梶田博士の業績は、理論では質量が無いと予測されたニュートリノについて、実験で質量があることを示し、科学の定説をひっくり返したことだとニュースで伝えられた。ここで違和感を覚えたのは、科学の「定説」という言葉である。
 
まず、科学で定説となるためには、繰り返し再現性のある実験結果(自然現象の実際モデル)でその説が正しいと証明されてから認定されることである。理論だけで示された事象は、仮説にすぎないのである。
 
次に、実験による否定証明は、できないことを示せば良いので易しいが、肯定証明は実際に存在するという現象を示さなければならないので難しいという点である。また、否定証明は帰納的に論を進めることになりやすいが、数学的帰納法ならばいざ知らず、否定証明で展開された定説は、肯定証明でひっくり返る可能性があるということも知っておく必要がある。
 
これはイムレラカトシュの「方法の擁護」に書かれた内容の受け売りだが、質量の存在することを実験データを用いて肯定証明を行った梶田博士の科学における業績が、如何に難しい仕事であったかを知るには、この本を読むと良い。肯定証明の難しさが論じられている。秋の夜長の眠れないときには適した本である。
 
ここで思い出されるのはSTAP細胞である。
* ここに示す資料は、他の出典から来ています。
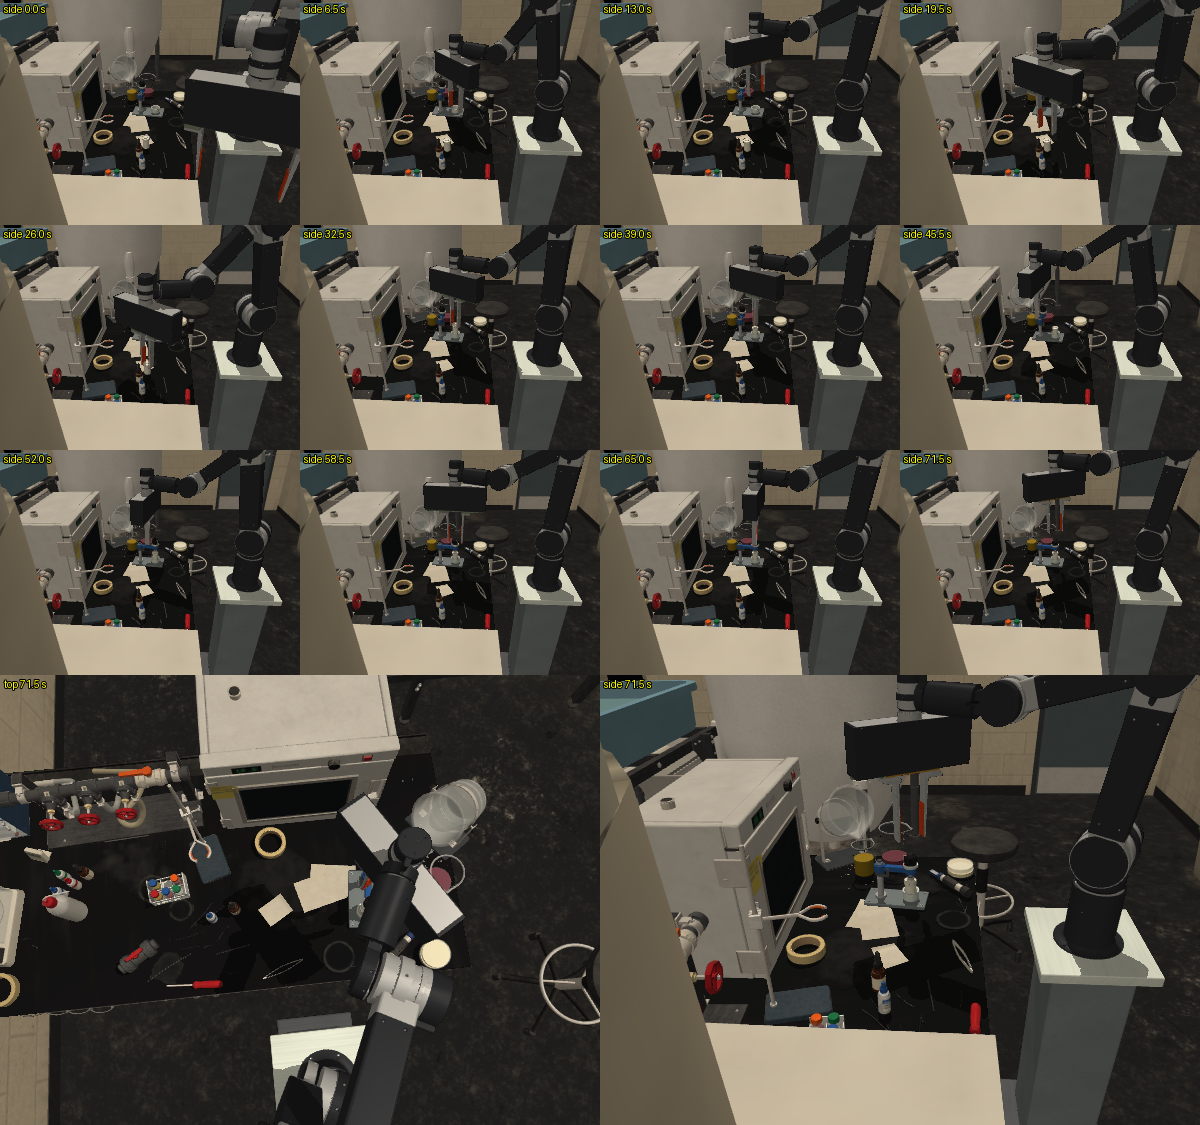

世界各地の研究所及び多くの研究者により再現できないことが確認され、存在しないとされた。すなわち否定証明である。もし誰かがSTAP細胞を作り出したなら、すなわち肯定証明を行ったら、これもノーベル賞級の研究成果となるに違いない。
 
STAP細胞の騒動で歯がゆく感じたのは、STAP現象について基礎的なアプローチがなされていないことである。すなわち細胞に刺激、ストレスを与えるとは、どのようなことなのか、ストレスが加えられた結果、細胞内のレオロジーがどのように変化するのか、そしてその変化が遺伝子にどのような効果を及ぼすかについて誰か研究しているのだろうか?
 
当方の開発したカオス混合装置の技術にも関係するので、少し興味がある。もしかして、マイクロカオス混合装置を作成し、そこで細胞にストレスを与えたならSTAP現象が起きるのではないかとも思っている。カオス混合装置については、実用化されて10年近く稼働し普及し始めたが、その基礎研究は行われていない。なぜなら弊社の研究開発必勝法の成果で、科学でよく分かっていない機能を抽出し(ここに弊社の必勝法の特徴がある)タグチメソッドで最適化(だからロバストは高い)した技術(注)だからである。
 
専門外なので情報を持っていないが、STAP細胞の騒動のその後を見ていて、30年近く前と科学者の姿勢の違いに驚かされた。アカデミアで科学の研究に携わっている人は、一歩一歩足下を固めながら地道な研究の進め方をやって欲しい。
 
(注)科学で未解明の現象でも技術を生み出すために活用できる。これは「マッハ力学史」を読むと理解できる。科学は技術により先導されて誕生している。20世紀は科学が技術を牽引したかもしれないが、ここに来て科学の進歩が、あたかもCPUの進歩と同じように遅くなってきた。21世紀は技術で科学を牽引しなければいけない時代なのかもしれない。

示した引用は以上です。